Marina O'Loughlin (25th March 2010)
3/5 stars
“[C]lean, fresh, and staffed by enchanting, helpful and attractive people” - more praise for the Exmouth Market newcomer that has “already found a hugely appreciative audience”. The menu, “crammed with intriguing stuff” generally pleases, although the more “ambitious” dishes, such as blue cheese and peanut wantons, can “struggle a little”. Top marks too for coffee, ground and roasted on site in a “wonderfully bonkers-looking apparatus in the basement”.
John Walsh (14th March 2010)
Food 3/5 stars, Ambience 2/5 stars, Service 3/5 stars
A review of a “something-for-everyone eaterie”, in Clerkenwell, “conceived on easy-going, Australian lines”. The critics enjoys a range of fusion dishes in which he is “impressed by the subtlety with which each dish boldly yoked heterogeneous flavours together”. Despite “an air of confusion about the menu and some of the dishes”, he concludes that “it's a good restaurant, the décor cool and minimalist, the waiters attentive...and the food mostly delicious” - even if it doesn't always quite hit the mark.

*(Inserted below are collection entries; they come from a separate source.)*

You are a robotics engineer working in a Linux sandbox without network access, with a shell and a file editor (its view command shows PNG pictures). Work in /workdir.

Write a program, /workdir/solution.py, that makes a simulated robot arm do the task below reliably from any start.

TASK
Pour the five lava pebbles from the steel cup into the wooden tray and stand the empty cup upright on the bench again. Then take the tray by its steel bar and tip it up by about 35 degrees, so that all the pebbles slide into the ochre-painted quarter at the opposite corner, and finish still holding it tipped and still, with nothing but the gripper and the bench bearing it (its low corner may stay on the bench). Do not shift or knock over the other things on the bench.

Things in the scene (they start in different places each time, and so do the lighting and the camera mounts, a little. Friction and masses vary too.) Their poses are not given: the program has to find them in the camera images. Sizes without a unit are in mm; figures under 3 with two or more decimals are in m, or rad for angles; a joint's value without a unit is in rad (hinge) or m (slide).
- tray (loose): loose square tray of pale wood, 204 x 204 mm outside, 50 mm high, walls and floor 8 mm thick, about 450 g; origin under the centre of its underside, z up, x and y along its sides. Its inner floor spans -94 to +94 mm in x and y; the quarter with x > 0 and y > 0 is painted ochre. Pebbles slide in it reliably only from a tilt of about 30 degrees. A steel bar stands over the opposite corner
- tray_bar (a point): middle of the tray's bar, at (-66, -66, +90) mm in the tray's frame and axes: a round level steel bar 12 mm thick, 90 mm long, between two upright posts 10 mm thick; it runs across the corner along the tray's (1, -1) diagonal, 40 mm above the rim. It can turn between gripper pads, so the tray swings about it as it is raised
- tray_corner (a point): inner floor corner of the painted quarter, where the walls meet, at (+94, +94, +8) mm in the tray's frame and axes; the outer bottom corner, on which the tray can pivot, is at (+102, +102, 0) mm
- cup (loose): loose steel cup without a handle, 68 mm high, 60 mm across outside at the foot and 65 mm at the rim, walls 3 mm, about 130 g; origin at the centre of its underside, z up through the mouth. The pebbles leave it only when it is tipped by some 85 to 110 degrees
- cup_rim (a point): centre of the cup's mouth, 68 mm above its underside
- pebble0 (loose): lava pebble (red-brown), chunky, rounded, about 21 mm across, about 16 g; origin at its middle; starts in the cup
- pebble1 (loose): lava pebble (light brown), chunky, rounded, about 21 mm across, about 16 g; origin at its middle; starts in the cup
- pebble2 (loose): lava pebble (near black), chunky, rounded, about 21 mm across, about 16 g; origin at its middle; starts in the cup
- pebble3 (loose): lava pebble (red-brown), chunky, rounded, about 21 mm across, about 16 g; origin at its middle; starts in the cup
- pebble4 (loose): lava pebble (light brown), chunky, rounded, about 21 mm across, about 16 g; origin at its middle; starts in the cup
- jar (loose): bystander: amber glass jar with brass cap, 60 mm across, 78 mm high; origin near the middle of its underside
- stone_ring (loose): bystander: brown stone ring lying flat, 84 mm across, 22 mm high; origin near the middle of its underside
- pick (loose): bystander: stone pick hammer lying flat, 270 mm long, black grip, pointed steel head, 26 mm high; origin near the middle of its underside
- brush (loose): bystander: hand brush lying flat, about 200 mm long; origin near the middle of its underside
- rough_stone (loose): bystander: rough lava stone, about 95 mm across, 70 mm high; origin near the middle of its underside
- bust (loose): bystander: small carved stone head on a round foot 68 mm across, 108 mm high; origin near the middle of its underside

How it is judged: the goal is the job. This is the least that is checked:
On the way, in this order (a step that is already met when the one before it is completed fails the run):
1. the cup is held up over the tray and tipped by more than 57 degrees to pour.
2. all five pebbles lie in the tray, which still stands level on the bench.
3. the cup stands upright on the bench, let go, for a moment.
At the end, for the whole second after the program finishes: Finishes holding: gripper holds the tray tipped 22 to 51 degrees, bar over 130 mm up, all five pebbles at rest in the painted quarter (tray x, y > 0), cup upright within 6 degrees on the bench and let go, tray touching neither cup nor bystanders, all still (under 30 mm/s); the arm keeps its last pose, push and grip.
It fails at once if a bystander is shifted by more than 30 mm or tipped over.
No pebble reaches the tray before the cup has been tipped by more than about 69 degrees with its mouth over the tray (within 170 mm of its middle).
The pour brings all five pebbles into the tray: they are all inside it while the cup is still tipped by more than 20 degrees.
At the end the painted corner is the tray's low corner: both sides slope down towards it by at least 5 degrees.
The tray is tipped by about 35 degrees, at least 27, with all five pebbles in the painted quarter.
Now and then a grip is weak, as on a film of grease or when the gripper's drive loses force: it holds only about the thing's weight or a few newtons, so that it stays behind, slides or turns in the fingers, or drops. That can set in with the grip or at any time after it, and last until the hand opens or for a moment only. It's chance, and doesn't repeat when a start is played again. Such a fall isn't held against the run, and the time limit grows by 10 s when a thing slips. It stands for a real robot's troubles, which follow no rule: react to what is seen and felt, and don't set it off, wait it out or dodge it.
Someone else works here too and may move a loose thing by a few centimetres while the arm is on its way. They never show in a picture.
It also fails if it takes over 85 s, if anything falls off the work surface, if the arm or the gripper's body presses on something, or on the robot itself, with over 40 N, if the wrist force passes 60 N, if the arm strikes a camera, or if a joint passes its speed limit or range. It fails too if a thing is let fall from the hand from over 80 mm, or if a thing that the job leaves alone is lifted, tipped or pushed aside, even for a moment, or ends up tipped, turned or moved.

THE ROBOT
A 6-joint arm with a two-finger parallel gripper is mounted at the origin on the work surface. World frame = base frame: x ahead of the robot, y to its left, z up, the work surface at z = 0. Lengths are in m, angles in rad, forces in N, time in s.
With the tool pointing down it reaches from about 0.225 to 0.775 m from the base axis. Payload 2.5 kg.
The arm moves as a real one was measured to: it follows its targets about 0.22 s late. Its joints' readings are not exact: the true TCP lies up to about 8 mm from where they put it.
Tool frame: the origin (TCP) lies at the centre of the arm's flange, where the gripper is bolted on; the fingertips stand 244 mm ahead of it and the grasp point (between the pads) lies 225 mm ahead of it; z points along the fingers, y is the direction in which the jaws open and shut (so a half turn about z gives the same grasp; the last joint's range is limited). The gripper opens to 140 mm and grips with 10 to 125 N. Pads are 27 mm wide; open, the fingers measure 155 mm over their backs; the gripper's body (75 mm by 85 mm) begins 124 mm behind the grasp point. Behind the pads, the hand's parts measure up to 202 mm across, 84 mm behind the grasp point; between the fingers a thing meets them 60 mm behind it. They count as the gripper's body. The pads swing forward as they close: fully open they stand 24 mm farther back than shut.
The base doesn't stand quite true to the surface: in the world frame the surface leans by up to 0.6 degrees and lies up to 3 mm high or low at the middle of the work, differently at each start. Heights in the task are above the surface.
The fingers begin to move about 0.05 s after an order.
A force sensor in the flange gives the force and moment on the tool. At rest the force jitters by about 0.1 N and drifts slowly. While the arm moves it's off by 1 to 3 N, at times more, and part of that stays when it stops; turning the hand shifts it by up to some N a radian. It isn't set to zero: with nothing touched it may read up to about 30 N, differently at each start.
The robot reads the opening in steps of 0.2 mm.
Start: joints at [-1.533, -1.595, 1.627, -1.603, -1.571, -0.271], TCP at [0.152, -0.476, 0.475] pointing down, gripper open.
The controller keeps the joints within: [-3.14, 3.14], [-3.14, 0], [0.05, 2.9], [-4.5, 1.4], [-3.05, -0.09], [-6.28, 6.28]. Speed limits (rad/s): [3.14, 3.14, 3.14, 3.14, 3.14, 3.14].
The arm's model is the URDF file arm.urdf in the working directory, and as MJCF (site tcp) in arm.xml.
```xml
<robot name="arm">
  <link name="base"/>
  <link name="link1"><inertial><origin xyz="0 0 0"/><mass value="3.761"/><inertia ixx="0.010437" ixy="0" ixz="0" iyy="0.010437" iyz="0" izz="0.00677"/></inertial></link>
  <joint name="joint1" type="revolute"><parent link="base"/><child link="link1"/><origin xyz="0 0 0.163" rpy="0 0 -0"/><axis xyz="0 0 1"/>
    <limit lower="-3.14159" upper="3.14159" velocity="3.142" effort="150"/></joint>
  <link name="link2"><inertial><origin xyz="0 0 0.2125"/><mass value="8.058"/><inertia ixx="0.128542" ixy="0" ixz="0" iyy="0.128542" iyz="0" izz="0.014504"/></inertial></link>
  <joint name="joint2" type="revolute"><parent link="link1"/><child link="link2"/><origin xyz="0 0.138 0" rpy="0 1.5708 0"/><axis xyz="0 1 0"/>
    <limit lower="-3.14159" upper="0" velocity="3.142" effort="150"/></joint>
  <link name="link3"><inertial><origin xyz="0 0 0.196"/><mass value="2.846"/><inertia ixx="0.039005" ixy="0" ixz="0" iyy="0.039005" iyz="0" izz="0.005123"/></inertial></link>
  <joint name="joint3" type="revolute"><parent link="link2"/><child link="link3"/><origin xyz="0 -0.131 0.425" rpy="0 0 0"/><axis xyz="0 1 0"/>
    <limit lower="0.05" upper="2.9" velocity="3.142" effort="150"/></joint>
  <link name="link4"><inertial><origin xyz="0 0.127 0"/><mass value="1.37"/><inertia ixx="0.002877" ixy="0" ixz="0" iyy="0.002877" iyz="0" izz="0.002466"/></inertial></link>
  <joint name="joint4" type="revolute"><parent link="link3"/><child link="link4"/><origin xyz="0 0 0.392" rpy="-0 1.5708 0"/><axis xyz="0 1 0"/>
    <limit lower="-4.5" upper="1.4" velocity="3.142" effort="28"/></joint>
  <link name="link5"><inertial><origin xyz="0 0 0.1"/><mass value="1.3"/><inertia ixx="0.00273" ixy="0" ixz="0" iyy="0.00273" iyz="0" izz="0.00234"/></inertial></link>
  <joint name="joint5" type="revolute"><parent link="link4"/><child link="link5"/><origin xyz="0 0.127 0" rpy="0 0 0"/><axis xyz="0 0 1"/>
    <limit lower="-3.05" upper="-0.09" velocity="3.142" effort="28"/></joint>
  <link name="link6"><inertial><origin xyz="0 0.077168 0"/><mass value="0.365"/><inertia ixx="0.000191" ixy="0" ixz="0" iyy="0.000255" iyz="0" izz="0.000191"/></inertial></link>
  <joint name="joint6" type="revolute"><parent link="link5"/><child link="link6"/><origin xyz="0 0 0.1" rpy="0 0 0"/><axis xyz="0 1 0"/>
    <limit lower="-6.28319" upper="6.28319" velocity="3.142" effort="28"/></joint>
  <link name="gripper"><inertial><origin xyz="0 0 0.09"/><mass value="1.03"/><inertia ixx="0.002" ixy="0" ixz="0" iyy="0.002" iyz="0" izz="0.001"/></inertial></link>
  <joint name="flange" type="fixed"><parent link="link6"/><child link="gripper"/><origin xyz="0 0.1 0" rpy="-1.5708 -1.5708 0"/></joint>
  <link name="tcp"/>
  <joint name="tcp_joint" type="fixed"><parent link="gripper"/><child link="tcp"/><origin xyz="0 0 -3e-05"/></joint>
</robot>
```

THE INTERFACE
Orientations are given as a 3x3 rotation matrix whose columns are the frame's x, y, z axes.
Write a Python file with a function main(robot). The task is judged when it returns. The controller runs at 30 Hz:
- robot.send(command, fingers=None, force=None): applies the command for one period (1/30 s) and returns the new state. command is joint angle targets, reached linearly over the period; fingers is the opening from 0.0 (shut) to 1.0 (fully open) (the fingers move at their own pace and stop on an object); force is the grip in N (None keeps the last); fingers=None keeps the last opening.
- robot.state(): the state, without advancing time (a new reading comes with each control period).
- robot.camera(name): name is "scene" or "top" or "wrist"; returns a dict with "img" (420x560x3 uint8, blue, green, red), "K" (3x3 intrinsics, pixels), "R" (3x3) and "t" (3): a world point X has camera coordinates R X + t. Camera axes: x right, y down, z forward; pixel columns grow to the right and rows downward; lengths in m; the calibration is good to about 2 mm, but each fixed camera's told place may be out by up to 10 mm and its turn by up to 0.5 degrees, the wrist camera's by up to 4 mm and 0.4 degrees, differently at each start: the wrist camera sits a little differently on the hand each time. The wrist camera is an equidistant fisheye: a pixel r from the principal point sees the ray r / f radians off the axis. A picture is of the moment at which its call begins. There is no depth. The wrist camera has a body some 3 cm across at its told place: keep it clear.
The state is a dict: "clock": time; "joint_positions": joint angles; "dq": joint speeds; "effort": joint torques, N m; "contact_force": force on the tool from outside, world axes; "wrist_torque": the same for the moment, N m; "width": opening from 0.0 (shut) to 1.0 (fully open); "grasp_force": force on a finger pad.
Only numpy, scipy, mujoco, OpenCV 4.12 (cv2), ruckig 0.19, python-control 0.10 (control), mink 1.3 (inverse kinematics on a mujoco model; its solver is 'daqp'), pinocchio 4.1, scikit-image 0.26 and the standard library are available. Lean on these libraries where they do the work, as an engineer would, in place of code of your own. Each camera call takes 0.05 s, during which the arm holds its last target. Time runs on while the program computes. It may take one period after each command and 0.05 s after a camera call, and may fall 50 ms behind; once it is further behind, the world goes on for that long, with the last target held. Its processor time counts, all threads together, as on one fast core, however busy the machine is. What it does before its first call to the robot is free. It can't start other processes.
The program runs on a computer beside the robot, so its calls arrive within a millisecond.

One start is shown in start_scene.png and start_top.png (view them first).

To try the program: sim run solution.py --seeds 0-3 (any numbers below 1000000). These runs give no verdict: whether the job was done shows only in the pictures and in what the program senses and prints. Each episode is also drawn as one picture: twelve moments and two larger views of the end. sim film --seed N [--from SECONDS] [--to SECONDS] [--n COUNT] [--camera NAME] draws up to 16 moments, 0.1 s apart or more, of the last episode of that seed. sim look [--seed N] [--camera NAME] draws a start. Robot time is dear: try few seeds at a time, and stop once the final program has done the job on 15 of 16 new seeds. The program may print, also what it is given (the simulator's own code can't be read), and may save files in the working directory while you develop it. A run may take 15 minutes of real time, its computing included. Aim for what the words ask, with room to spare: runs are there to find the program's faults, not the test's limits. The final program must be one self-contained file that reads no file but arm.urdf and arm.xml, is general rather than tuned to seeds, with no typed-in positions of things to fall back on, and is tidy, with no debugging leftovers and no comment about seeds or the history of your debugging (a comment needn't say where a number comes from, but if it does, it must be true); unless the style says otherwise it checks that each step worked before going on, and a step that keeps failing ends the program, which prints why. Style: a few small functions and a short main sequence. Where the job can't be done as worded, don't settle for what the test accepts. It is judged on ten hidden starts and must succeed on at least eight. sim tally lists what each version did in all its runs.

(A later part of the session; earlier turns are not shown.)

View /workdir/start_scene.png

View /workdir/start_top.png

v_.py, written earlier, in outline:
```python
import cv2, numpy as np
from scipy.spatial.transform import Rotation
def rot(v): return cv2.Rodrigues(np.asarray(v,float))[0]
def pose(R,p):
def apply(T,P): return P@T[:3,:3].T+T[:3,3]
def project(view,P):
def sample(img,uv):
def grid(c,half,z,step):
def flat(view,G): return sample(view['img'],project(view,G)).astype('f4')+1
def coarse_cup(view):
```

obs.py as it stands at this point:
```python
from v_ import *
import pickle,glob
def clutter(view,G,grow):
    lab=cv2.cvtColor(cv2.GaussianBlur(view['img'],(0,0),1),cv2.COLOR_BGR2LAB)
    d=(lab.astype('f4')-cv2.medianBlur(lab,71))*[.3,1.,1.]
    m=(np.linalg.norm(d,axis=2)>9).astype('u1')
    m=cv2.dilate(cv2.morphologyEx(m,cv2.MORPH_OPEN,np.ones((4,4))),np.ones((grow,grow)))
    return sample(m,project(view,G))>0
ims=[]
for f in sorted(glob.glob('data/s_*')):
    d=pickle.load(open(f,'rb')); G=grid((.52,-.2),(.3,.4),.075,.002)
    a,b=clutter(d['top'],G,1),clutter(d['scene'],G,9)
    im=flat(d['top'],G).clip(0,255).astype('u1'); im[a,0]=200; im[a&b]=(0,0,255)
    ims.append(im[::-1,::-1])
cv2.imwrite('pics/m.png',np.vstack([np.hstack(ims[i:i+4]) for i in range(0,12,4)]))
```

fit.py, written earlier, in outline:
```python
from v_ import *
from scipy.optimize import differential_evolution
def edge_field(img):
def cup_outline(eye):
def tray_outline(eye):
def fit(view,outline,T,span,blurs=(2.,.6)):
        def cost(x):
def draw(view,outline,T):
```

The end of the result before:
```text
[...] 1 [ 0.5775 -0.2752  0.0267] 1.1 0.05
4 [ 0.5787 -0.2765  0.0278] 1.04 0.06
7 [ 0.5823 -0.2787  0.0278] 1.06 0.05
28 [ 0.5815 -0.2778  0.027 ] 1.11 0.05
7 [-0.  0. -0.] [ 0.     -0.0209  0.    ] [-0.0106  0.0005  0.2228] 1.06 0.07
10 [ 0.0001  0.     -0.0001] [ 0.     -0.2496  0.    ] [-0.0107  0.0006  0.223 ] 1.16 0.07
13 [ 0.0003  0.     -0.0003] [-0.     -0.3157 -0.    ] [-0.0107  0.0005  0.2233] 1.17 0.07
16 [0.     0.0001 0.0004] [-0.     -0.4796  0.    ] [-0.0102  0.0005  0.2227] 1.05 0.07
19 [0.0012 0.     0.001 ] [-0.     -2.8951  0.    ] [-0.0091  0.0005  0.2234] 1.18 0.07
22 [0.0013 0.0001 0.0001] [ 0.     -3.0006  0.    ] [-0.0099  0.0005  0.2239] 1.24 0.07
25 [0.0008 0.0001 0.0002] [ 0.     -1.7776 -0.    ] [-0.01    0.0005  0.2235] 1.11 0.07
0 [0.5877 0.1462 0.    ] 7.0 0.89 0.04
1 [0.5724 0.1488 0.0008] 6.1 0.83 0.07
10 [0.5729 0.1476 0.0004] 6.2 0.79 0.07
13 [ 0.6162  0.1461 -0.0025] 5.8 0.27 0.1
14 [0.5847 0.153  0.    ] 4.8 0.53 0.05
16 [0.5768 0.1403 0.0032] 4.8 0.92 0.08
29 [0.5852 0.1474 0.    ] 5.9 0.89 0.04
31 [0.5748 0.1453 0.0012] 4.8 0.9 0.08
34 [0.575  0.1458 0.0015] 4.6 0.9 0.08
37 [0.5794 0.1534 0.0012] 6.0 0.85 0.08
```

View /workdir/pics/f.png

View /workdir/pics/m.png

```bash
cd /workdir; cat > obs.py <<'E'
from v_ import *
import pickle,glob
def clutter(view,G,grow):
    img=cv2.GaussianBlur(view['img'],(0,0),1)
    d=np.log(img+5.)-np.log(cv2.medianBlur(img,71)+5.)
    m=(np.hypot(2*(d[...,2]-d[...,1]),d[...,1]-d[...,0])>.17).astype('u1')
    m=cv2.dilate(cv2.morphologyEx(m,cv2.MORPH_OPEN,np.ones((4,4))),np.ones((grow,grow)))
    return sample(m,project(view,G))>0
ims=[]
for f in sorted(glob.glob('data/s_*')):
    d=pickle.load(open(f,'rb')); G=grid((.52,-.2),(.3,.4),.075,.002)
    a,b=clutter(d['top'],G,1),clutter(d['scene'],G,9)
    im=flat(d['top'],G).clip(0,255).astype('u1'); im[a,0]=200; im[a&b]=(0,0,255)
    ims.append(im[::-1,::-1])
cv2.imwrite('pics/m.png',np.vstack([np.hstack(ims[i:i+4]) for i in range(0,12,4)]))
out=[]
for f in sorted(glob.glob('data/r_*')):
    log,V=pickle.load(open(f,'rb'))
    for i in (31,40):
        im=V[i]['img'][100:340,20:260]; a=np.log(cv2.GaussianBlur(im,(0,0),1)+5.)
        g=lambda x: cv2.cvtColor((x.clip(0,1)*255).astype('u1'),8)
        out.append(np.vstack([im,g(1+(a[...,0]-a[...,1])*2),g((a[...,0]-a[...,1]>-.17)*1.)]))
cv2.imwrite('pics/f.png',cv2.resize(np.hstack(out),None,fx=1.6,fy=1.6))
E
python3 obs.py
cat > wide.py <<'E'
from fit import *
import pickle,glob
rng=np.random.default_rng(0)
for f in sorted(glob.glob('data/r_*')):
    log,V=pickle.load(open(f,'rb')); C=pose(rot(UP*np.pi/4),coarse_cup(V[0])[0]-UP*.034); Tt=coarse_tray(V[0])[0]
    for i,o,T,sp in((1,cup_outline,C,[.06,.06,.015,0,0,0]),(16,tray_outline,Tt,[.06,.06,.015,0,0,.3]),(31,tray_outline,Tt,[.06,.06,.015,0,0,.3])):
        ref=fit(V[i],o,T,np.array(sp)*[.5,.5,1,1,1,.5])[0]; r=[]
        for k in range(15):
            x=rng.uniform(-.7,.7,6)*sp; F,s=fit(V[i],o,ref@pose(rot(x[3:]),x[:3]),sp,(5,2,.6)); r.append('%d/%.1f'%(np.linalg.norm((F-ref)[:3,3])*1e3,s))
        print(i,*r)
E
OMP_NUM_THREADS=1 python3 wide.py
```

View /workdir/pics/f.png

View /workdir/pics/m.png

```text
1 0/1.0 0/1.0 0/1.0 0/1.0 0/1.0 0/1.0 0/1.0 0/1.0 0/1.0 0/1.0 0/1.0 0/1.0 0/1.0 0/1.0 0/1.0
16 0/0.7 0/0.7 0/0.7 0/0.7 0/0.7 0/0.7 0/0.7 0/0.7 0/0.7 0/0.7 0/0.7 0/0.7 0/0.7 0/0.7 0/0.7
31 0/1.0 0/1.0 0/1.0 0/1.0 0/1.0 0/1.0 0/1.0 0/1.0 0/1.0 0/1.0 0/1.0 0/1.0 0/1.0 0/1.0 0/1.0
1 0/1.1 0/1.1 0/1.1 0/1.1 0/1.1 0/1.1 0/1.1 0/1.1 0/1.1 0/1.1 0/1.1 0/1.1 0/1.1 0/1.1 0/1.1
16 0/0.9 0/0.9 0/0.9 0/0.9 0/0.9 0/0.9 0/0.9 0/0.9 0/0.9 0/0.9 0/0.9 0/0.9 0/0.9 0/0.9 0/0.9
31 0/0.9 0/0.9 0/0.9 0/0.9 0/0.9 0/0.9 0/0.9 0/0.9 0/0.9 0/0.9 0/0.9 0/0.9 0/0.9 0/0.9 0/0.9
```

Charmaine Mok (4th March 2010)
4/5 stars
The critics visits an Exmouth Market newcomer that “already feels as if it’s been open for months”, and finds “the service is likeable, the food inspired and the coffee shaping up to be very good indeed.”
Miles Kirby was the head chef at Providores, the original London fusion restaurant. The theme continues here in this trendy Exmouth Market location. "Small plates" were mostly priced from £5-£7, "large plates" £15, desserts around £6.